An unsuccessful high street collaboration marked his demise
Many people in the industry view Halston’s signing with Norton Simon Inc. as the beginning of the end of his career as it meant he lost ownership over his name. However, things didn’t start to take a major turn until 1982, when he signed a billion-dollar deal with the US department store JCPenny, which elite fashion insiders viewed as down market and at odds with Halston’s high-end reputation.
The move would have seen Halston helm several high-street designer collaborations, with prices set to start at $10. However, quickly after this high-low line was rolled out, it was dubbed a disaster due to feeble sales and was discontinued. In 1983, Halston’s contracts with Bergdorf Goodman and JCPenny were terminated and Halston was fired from his own label.
Halston tried to buy back his brand in 1984 but was unsuccessful. He later told The Sydney Morning Herald: “The game plans had all changed, and I was invited by them to leave Olympic Towers, so I left.”
In 1989, a Halston collection was presented in Olympic Towers by Revlon, who had bought the label after Norton Simon Inc sold it to Esmark, which was then taken over by Beatrice Foods. However, the collection was nothing like those produced when Halston himself was at the helm of his own label.

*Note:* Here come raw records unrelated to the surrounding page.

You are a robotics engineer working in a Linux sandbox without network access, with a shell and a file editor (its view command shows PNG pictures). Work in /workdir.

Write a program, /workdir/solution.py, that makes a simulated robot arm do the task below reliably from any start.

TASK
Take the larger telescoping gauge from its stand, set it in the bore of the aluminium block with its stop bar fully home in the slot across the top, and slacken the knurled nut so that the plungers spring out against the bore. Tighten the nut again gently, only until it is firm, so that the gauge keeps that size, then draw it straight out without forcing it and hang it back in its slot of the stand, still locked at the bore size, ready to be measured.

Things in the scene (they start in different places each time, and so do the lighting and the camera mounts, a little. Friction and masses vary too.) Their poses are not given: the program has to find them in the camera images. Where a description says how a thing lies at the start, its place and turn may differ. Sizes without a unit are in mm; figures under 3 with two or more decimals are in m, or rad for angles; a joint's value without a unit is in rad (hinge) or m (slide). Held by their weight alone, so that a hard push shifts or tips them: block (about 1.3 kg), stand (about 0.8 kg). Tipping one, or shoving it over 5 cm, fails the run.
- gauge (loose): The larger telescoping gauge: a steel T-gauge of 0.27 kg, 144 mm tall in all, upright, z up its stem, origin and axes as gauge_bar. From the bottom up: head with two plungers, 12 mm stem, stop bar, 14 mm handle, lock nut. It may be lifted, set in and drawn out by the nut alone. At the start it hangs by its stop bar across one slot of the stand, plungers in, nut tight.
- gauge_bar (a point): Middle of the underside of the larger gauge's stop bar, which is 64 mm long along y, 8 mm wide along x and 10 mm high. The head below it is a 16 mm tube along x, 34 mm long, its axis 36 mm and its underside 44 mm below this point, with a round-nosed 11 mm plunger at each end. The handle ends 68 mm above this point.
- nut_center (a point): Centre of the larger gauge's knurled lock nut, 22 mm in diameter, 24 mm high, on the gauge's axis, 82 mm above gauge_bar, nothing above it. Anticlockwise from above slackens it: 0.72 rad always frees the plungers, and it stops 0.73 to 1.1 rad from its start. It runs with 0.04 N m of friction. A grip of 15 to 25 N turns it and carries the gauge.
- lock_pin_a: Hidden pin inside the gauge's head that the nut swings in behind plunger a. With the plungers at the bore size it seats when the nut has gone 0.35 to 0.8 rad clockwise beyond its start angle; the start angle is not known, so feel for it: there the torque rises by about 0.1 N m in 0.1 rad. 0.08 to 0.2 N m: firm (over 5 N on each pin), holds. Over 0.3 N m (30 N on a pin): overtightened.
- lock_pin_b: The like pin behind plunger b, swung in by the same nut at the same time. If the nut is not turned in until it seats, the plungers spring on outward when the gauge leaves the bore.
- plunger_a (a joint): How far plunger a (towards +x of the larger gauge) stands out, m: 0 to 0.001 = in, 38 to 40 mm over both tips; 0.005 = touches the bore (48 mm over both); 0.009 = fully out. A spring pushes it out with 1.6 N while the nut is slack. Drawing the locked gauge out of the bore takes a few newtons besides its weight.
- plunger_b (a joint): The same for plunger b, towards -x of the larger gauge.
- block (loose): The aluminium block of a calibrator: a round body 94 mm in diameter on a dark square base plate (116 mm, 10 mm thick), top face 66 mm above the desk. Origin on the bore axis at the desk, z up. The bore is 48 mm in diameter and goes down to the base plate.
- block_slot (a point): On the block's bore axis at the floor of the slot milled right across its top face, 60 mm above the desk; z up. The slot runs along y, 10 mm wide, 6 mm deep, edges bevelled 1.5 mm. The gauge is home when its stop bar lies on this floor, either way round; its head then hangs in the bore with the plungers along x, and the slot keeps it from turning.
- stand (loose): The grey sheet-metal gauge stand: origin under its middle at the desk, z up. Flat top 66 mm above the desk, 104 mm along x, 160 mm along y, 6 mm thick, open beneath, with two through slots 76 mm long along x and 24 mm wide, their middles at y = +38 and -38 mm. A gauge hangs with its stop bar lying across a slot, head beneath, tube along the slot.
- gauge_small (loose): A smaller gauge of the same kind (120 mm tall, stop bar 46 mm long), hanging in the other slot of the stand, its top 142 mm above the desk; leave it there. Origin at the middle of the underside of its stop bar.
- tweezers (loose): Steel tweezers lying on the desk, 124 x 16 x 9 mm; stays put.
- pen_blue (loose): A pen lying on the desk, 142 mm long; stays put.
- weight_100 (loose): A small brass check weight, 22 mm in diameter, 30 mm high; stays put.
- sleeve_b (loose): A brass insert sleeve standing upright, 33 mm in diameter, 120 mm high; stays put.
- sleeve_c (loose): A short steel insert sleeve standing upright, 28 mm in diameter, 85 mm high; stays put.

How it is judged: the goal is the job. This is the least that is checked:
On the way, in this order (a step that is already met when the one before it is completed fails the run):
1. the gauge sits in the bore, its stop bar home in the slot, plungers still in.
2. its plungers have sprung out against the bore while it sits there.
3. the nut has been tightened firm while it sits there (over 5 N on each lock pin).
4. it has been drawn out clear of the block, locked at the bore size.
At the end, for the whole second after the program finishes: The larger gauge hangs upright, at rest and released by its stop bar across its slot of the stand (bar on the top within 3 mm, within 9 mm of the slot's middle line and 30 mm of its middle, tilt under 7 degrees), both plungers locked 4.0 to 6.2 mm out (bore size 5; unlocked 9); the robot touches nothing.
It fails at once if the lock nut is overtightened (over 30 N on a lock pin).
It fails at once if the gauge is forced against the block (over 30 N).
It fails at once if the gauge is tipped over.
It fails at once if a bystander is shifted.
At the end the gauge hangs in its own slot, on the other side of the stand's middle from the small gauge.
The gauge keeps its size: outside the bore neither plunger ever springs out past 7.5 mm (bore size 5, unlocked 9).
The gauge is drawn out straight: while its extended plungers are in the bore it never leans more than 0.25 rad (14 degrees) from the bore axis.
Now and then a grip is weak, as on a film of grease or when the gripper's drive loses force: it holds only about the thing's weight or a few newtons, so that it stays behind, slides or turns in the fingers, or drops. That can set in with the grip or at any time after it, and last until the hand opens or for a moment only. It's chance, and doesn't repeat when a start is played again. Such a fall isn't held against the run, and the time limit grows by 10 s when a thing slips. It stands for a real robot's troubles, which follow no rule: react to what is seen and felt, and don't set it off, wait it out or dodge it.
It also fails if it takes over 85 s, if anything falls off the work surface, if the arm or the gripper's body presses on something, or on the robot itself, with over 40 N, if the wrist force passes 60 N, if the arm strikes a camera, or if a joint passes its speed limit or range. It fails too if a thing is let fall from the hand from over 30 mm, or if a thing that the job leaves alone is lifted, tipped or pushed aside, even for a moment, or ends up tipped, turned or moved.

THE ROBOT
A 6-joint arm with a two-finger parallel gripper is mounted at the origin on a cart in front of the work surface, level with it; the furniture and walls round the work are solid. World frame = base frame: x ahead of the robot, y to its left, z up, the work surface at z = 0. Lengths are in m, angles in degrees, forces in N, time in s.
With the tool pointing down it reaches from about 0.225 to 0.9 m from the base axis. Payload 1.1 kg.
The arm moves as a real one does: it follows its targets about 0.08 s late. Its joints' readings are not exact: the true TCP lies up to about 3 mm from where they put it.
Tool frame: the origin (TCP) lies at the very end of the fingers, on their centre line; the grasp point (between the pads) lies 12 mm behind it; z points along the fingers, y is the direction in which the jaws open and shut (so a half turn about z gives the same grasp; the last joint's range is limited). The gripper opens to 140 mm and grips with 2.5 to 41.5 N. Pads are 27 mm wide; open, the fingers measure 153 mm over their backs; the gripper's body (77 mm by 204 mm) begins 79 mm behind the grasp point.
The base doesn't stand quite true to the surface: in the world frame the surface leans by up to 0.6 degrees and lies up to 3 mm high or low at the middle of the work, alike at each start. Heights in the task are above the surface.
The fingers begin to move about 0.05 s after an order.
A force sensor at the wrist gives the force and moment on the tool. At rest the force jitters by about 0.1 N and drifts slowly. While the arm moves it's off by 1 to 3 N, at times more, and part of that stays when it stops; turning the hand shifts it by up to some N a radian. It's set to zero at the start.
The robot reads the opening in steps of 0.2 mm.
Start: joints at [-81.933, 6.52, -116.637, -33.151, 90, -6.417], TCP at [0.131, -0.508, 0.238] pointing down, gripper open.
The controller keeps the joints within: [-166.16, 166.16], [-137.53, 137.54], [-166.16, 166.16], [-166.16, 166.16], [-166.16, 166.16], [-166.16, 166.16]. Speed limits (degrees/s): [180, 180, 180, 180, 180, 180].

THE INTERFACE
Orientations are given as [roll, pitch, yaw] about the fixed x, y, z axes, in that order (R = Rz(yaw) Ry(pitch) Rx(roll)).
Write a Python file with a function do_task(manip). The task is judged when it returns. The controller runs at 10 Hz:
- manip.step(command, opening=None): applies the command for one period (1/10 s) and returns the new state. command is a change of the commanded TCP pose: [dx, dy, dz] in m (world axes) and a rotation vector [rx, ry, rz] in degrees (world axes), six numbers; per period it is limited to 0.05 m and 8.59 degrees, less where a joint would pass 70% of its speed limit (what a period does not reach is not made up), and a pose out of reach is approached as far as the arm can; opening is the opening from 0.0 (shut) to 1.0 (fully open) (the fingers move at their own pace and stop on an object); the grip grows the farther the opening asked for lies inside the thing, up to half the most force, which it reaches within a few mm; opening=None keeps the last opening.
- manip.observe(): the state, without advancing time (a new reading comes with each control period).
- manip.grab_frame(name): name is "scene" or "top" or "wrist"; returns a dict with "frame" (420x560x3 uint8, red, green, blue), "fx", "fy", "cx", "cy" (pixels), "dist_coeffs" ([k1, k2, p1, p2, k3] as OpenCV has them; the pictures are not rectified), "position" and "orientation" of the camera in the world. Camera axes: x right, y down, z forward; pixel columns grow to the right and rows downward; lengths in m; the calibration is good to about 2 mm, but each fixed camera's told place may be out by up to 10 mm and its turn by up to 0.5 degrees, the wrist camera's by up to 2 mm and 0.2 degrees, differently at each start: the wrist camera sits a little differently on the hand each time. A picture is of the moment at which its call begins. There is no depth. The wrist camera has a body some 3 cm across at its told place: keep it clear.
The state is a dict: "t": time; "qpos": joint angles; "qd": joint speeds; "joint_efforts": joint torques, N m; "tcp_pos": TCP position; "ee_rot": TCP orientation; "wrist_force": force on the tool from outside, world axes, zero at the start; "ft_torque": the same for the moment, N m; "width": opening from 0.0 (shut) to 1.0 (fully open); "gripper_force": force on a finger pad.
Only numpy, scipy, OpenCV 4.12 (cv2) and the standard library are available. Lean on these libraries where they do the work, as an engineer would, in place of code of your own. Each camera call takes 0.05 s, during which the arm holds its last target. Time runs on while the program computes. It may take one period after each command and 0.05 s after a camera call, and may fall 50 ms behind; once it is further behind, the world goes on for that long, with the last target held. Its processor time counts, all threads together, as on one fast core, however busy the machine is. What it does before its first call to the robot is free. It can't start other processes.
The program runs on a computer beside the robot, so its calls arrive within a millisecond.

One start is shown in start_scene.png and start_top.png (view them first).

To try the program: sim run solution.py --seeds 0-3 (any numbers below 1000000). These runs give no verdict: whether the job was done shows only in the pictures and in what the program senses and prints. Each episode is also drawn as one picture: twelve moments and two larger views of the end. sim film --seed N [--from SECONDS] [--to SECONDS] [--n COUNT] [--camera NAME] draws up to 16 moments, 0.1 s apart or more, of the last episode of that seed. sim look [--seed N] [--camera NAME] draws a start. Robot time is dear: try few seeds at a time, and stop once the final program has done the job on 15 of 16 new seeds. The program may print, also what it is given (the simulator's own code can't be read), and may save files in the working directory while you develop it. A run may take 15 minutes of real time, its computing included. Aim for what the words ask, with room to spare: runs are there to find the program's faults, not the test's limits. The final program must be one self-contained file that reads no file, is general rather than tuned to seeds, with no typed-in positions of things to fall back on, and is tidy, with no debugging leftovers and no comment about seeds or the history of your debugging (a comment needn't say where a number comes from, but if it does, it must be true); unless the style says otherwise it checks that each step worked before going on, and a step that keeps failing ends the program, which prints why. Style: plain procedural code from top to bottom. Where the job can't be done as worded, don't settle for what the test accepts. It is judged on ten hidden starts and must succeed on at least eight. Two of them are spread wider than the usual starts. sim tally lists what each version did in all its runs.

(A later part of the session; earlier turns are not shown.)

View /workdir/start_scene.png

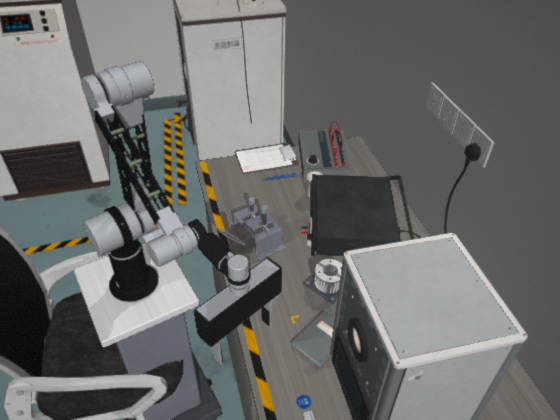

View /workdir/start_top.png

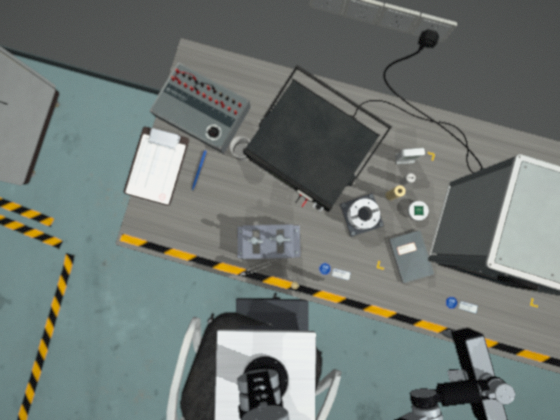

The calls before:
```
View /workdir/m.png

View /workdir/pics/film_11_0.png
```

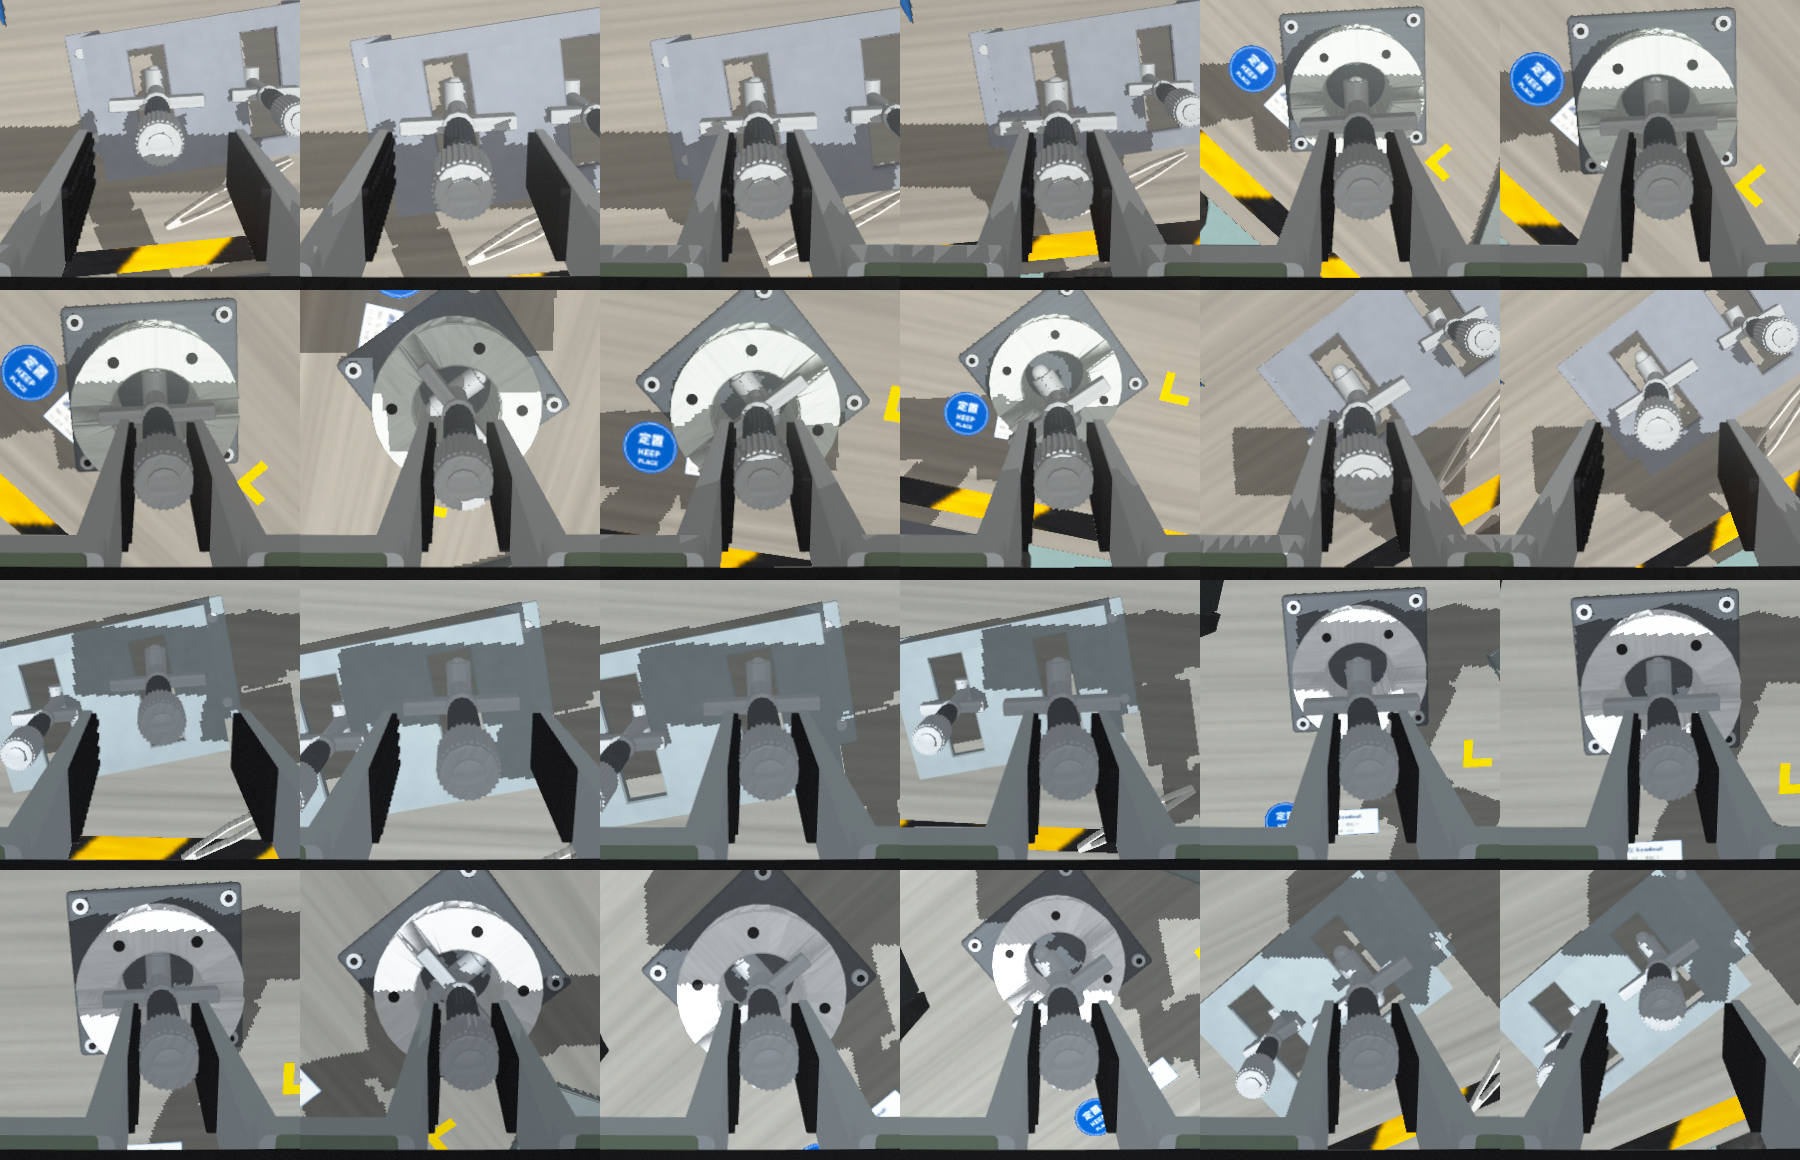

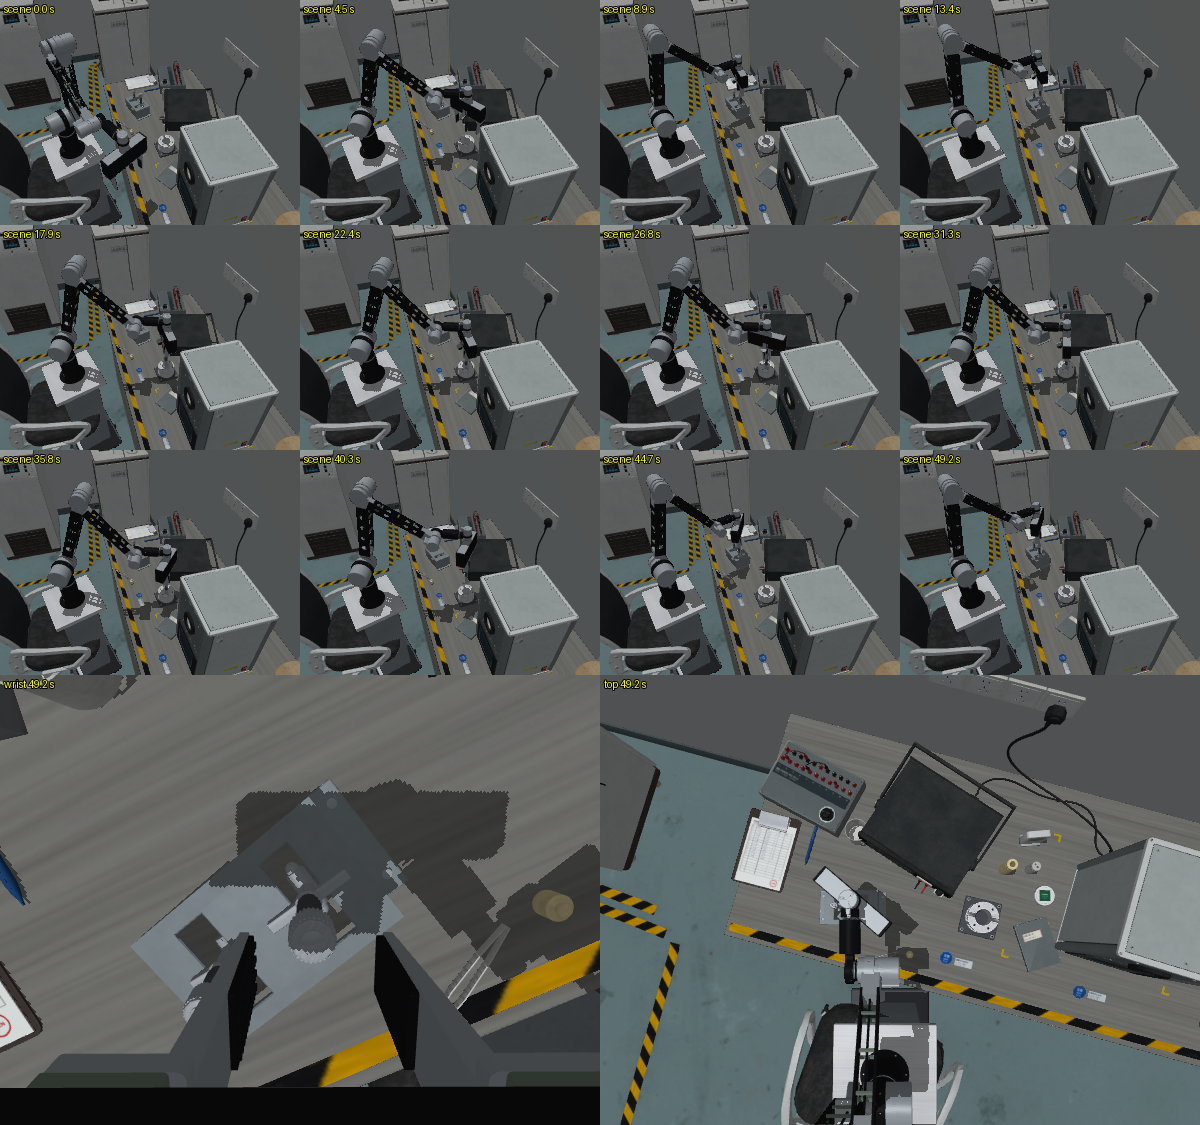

“His spirit hovered over the collection,” as Martha’s Lynn Manulis put it in The New York Times. “But while he haunted the premises, his energy was missing. You can’t reinvent Halston.”
Halston died on 26 March 1990 in San Francisco at the age of 57 of the of AIDS-related Kaposi’s Sarcoma cancer.
He never had any children but for much of his life was in an off-again on-again relationship with the Venezuelan-born artist and window dresser Victor Hugo.
According to The New York Times, he also had an affair with the designer Luis Estevez.